Studio album by Thee More Shallows
- Released: September 20, 2004 (UK) July 12, 2005 (US)
- Genre: Indie rock
- Length: 39:52
- Label: Monotreme Records (UK) Turn Records (US)

Thee More Shallows chronology
| A History of Sport Fishing (2002) | More Deep Cuts (2004) | Cuts Plus Two (2005) |

= More Deep Cuts =

More Deep Cuts is the second studio album by American indie rock band Thee More Shallows. It was originally released on Monotreme Records in 2004. It was re-released on Turn Records in 2005. Later printings were released with an alternative cover.

Professional ratings
Review scores
| Source | Rating |
| AllMusic |  |
| East Bay Express | favorable |
| Exclaim! | favorable |
| Punknews.org |  |
| Uncut | 4/5 |

==Critical reception==

Sharon O' Connell wrote in Time Out London, October 2004: "...this is a thing of impossible beauty -- sweet, fierce, fragile, funny, heavy, strangely skewed and independently-minded. It's Grandaddy, Elliot Smith, Queens of the Stone Age, Swell, the glitchy side of Sparklehorse, Ralph Vaughan Williams and Tortoise, kissed by neo-classical grace and grazed by white noise.
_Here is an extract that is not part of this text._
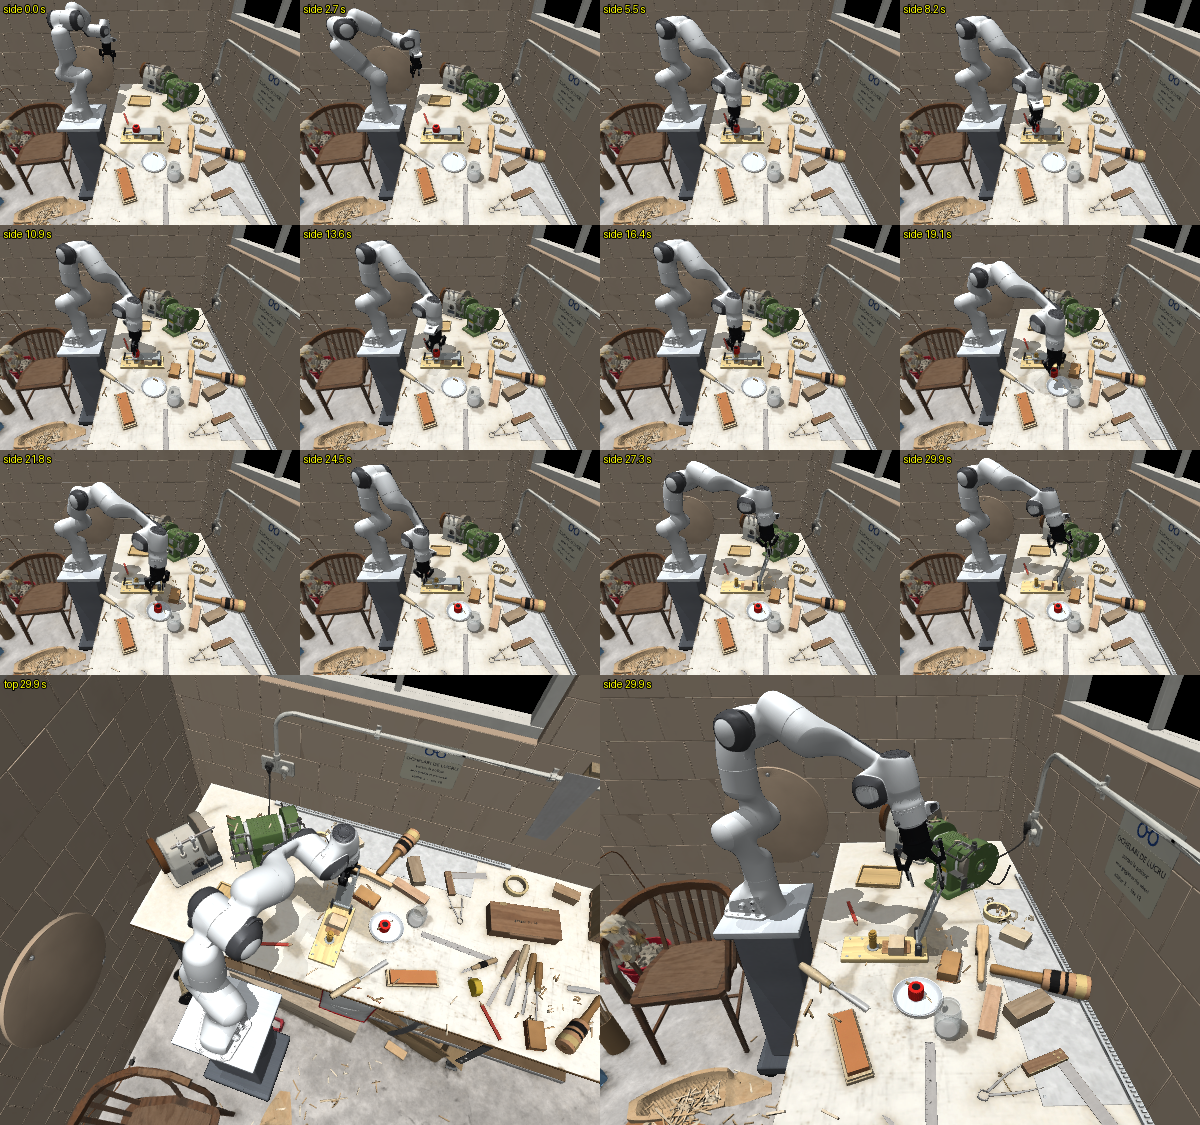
It's goddamned gorgeous.

Amy McGill gave the album an 8/10, in Rock Sound, September 2004, writing: "Fueled by an excess of imagination and dizzying noise assault. 'More Deep Cuts' is a remarkable, mercurial masterpiece."

Eden Parke, writing for Uncut, November 2004, gave the album a 4/5: "Kesler's softly spoken vocals provide a focus around which his songs blossom in an often euphoric fashion, and the inspired use of strings and toy pianos to flesh out the sound is never overstretched. Deeply addictive."
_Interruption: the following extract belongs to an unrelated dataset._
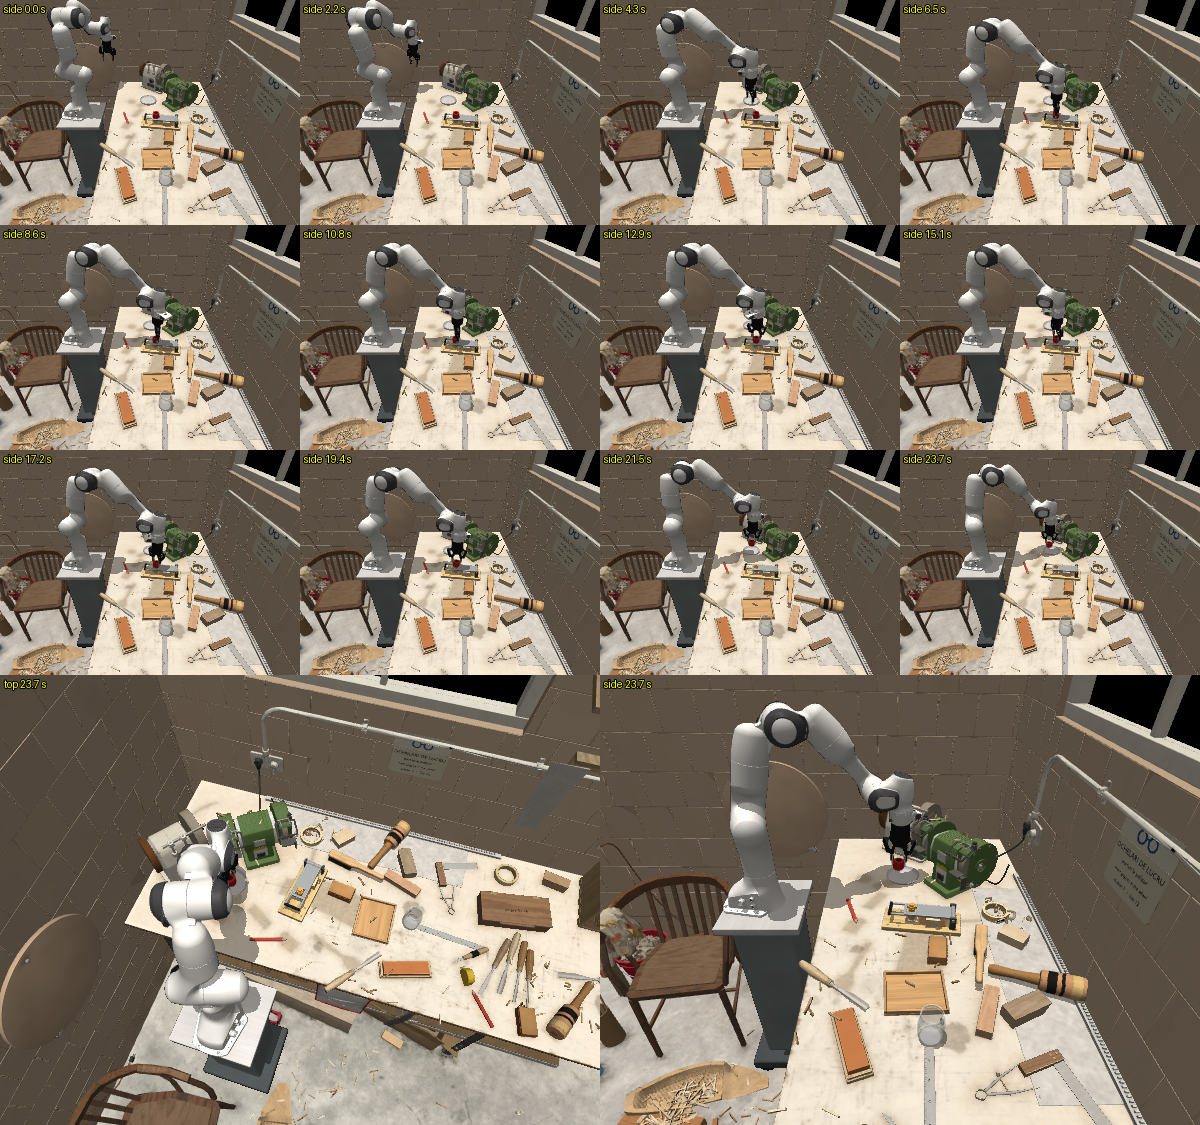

Luke Drozd, in Tasty Fanzine, September 2004, said: "Just listen to the immaculate and minute observations present here and it is clear that you are in the presence of true storytellers. I really can't express how much I love this record. It serves as a document as to what everything about an album should be. A remarkable achievement."

Hari Kunzru, writing in Wallpaper, September 2004, said: "San Francisco alt.rock has a unique aesthetic, one part beard and dungarees one part feral skate punk. Thee More Shallows, now on their second album, are coming through as one of the city's most appealing bands."

Sean 0, in Organ Art Magazine, September 20, 2004, gave the record Album of the Week honors, writing: "Whoooosh, this is glowing, this is uplifting, this is an utter heartwarming treasure, this is one of the most beautiful set of songs for a long long time ... One of the most beautifully rewarding albums you'll hear this year - do make the effort to find it, it's special."

Ian Fletcher, The Crack, October 2004: "Initially washing over you, yet creating deeply ingrained strains as it goes, this 2nd long-player from San Franciscan trio Thee More Shallows
slowly but surely slices its way under the skin. "More Deep Cuts" revels in psychedelic flavours with a bittersweet aftertaste, like a clinical Sparklehorse riding to the dark patter of Tom Waits' mind. 50% sinister, 50% sensual, wholly, quietly, stunning."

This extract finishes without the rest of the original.